Pashtun historian and writer (1914–1988)

Khan Roshan Khan Yousafzai (November 1907 – 19 November 1988) was a Pashtun historian, educationalist, writer and local leader from Pakistan known primarily for being president of the All India Muslim League in Swabi and for writing books on the history of the Pashtun people.

==Biography==
Roshan Khan was born in the village of Nawa Killi, Swabi in 1907 and died on 19 November 1988 in the United States. He was the son of Muhammad Zaman Khan. He wrote many books on the history of Pashtuns. He was a major figure in contemporary Pashto literature. Roshan Khan was also an active member of the movement Khudai Khidmatgar. He was very energetic in the Pakistan Movement and was the president of the Muslim League in Swabi. An area in Swabi, called Roshan Pura is named after him, where his tomb is also located.

==Career==
Khan received his primary education from the Islami School Uthmanzai in Charsadda. Later on, he could not pursue further education due to the worsening conditions during the time of the British Government of India. The changing circumstances diverted his attention towards history. He wrote books on the history of Pashtuns. These books are Tazkira, Pathanon ki Tareekh aur in ki asliat which describes the races of Pashtun tribes and their origins. In addition, he wrote Yousafzai qaum ki sarguzisht, which details the various tribes of Pashtuns. Khan also authored Afghano ki nasli tarikh, which describes the origin of Afghans (Pashtuns) from Bani Israel, (that is, the theory that the Pashtuns are descended from the biblical Israelites). Other booklets include Malika-Sawat, Baba-e-qaum Sheikhmali (RA) among others. His most important work is Tawarikh-e-Hafiz Rehmat Khani, which includes details about the biographies of prominent Pashtun leaders and elders like Hafiz Rehmat Khan, Hafiz Alpuri (Abdulsamad) of Shangla, Ahmed Shah Abdali, Sardar Mohammad Khan, Dost Muhammad Khan and many others. It also sheds light on the important events and wars of Pashtuns with other empires and tribes. Moreover, all the family trees of Pashtun tribes are also discussed in this book. He also discussed the brief history of a famous Pashtun tribe, Shalmani.
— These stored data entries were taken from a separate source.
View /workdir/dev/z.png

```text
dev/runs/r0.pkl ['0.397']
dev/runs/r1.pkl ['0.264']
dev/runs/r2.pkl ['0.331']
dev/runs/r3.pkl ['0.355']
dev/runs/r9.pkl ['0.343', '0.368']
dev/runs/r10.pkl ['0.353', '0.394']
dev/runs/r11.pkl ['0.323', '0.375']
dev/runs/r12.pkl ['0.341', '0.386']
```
==Books written by Roshan Khan==
- Tawarikh-e Hafiz Rehmat Khani, 3rd Edition, 1977, Peshawar Pushtu Academy, Peshawar University.
- Tazkarah (Pathano ki Asliyat aur in ki Tarikh), 1st Edition, 1980, Karachi Roshan Khan Education Trust.
- Afghano ki Nasli Tarikh, 1st Edition, 1981, Karachi Roshan Khan and Company.
- Yousafzai Qaum ki Sarguzisht, 1st Edition, 1986, Karachi Roshan Khan and Company.
- Malika-e Swat, 1st Edition, 1983, Roshan Khan, Nawan Killi, Swabi District, Pakistan.
- Baba-ye Qaum Sheikhmali (RA), 1st Edition, 1985, Roshan Khan and Company, Phool Chowk, Karachi, Pakistan.

===Malika-e-Swat===
The book Malika-e-Swat includes the story of the wedding of Mughal king Babur to the daughter Bibi Mubaraka Yousafzai of Malik Shahmansoor Yusufzai. This book also describes the events and the times when the Yousafzais entered Swat. Their life and the battles which took place between the king of Swat Sultan Awais and the Yusufzai Pashtuns. The book is mainly about the life and martyrdom of Shaheeda Bibi, who was the sister of Malik Ahmed and was the wife of the king of Swat, Sultan Awais. After her marriage with Sultan Awais she was called the Queen of Sawat.